Canopy reaction story

Marijauana analysts offer their take on the status of the market

Hosted by Gerald Pascarelli an associate with the beverages and restaurants division at Cowen (NASDAQ:COWN), the analyst panel reviewed the way investors have gravitated towards the US market thanks to the emergence of MSOs.

Graeme Kreindler, equity analyst with Eight Capital, said the recent acquisition agreement between Canopy Growth (NYSE:CGC,TSX:WEED) and Acreage Holdings (CSE:ACGR.U,OTCQX:ACRGF) offered some validation for the entire MSO play.

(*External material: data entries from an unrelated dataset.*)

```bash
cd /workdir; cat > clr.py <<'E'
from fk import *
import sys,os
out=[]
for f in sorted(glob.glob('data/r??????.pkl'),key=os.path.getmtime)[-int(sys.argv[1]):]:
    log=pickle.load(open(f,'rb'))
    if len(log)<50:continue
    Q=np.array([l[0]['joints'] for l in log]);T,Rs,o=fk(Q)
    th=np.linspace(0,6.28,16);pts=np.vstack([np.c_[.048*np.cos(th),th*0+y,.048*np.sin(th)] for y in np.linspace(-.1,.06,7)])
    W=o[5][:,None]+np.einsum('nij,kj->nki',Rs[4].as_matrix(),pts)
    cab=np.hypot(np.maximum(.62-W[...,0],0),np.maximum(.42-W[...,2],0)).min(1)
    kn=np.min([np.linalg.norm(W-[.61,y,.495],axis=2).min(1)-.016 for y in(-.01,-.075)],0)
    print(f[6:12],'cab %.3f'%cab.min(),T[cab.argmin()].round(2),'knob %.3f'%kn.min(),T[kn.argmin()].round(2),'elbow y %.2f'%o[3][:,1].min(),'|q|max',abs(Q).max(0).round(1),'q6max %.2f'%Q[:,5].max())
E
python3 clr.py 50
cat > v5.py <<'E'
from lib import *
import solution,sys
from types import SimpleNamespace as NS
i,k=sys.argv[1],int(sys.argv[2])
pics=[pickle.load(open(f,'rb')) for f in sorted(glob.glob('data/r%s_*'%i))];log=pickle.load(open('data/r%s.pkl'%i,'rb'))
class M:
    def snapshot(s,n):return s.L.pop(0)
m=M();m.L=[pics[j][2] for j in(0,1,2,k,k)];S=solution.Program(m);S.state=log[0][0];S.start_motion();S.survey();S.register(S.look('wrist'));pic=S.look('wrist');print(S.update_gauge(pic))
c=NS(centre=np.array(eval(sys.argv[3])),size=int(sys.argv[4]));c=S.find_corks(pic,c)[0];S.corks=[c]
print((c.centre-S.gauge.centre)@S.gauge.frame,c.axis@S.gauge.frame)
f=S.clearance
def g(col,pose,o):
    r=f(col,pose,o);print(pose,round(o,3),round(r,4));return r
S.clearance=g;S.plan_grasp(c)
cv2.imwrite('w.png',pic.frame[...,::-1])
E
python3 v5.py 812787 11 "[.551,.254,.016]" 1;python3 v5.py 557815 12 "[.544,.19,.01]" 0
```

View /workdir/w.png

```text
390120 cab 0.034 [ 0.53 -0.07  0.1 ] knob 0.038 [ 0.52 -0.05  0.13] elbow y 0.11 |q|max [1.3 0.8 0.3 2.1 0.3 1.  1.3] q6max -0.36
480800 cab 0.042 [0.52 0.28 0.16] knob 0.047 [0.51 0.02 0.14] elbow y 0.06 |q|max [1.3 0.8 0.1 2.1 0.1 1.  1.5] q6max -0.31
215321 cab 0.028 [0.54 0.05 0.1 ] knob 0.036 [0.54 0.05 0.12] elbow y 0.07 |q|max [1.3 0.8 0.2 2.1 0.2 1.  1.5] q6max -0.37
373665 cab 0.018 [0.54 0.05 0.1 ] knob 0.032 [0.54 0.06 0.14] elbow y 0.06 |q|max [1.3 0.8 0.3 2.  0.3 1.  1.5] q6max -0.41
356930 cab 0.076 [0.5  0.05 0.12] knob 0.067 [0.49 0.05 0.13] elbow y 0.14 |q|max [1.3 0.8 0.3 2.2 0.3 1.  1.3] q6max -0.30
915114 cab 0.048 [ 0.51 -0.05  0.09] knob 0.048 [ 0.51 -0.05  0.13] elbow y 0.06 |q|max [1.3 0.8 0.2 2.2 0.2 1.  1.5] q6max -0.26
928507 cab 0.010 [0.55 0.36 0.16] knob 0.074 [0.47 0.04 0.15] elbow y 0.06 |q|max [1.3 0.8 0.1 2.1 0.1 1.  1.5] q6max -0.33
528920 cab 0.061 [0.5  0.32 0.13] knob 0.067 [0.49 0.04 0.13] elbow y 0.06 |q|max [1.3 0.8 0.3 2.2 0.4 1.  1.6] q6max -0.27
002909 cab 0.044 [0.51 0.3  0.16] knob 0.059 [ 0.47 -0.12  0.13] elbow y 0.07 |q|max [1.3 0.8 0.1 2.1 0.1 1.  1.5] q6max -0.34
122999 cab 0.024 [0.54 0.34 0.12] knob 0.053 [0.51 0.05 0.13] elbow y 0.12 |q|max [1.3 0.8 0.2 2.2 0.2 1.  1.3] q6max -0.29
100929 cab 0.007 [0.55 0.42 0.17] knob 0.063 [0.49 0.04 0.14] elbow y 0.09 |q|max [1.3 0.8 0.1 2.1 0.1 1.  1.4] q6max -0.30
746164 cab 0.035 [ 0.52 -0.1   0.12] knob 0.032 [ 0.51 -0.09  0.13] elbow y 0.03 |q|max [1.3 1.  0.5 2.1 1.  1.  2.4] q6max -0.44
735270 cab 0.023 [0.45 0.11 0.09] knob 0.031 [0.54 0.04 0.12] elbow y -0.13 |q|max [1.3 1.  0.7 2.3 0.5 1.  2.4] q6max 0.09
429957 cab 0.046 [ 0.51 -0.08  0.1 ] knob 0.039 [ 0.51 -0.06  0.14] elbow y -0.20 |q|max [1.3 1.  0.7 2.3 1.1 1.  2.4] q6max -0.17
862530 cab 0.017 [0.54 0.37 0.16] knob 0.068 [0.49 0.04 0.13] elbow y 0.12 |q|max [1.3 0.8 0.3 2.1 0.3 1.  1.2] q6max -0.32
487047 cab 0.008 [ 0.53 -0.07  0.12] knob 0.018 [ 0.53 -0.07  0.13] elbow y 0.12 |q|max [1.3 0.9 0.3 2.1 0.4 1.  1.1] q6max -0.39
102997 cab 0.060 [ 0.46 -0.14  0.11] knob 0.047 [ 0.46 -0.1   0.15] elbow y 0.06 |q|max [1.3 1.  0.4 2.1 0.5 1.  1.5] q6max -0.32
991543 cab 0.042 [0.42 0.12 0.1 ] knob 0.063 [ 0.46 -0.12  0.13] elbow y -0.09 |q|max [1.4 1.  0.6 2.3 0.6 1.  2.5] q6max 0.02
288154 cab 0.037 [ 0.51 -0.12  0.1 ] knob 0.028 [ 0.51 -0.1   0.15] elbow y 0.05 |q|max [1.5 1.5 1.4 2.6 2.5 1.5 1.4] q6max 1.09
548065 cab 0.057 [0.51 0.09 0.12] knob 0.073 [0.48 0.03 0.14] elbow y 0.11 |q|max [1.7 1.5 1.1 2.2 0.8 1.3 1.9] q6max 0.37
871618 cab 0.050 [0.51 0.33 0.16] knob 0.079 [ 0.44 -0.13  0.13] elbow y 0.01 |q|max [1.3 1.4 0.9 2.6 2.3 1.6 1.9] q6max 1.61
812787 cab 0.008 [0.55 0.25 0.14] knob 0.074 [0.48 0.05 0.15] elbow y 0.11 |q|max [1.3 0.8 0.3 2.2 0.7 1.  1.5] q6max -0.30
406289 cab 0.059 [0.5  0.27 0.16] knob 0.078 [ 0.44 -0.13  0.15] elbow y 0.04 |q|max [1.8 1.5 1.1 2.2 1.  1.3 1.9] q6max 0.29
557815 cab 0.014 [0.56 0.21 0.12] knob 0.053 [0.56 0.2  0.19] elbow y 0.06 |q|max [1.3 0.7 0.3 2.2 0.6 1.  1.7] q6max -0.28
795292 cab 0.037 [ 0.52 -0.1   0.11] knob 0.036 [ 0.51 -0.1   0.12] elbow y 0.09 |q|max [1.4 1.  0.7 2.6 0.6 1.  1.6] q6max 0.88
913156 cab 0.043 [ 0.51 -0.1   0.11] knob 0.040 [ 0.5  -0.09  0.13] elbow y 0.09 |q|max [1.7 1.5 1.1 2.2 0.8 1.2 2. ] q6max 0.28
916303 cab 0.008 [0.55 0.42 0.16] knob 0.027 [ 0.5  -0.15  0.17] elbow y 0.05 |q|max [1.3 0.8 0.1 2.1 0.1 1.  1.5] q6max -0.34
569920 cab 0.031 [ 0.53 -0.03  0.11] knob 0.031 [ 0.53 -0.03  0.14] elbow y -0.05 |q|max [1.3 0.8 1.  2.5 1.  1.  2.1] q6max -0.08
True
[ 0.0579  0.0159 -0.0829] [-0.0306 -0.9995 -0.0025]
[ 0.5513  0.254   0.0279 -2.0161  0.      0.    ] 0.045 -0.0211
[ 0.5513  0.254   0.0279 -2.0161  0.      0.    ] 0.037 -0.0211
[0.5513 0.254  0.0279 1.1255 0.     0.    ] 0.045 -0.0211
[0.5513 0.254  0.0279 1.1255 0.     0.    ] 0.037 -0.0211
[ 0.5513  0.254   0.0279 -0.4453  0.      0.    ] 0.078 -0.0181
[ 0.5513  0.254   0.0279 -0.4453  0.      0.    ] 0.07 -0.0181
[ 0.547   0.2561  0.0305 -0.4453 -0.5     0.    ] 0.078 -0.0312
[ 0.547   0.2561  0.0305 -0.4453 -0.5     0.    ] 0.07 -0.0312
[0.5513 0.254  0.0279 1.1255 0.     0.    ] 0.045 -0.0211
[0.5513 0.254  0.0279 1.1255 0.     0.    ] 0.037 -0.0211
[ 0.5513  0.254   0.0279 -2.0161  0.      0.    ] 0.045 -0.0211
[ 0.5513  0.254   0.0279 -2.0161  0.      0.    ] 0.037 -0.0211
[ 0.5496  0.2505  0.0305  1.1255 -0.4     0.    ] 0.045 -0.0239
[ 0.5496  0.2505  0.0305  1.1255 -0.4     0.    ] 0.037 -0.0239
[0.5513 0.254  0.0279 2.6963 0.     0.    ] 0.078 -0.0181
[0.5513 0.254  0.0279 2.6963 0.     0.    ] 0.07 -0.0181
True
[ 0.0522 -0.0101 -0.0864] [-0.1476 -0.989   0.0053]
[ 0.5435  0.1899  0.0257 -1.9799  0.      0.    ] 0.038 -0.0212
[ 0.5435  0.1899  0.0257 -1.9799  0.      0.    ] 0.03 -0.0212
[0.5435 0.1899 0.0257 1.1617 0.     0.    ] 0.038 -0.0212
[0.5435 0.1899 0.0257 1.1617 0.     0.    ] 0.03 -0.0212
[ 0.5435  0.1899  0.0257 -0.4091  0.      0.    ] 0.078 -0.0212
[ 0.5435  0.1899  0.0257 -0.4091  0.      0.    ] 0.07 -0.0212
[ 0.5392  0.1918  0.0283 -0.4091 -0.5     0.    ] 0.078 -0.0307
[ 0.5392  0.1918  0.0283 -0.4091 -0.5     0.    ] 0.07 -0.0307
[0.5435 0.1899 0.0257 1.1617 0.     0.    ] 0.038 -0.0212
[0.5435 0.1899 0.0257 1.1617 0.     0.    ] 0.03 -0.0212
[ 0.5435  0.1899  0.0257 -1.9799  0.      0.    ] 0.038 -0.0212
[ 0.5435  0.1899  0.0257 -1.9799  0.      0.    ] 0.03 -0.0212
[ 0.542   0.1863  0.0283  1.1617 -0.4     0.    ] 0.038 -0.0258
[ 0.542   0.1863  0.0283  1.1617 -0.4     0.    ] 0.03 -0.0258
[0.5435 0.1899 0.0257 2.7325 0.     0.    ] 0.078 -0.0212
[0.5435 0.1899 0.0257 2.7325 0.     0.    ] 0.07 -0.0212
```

Another analyst, Matt Bottomley from Canaccord Genuity (TSX:CF,OTC Pink:CCORF), said his coverage has mostly shifted to the MSO space given the growth in the sector.

John Zamparo, equity analyst for Canadian Imperial Bank of Commerce (CIBC) (NYSE:CM,TSX:CM) told the audience while investors have matured along with the sector, in his view some still view the sector as a resource.

The Canadian bank is a recent entrant to the marijuana space, initiating coverage of Canopy Growth, Cronos Group (NASDAQ:CRON,TSX:CRON) and Aphria (NYSE:APHA,TSX:APHA) in January.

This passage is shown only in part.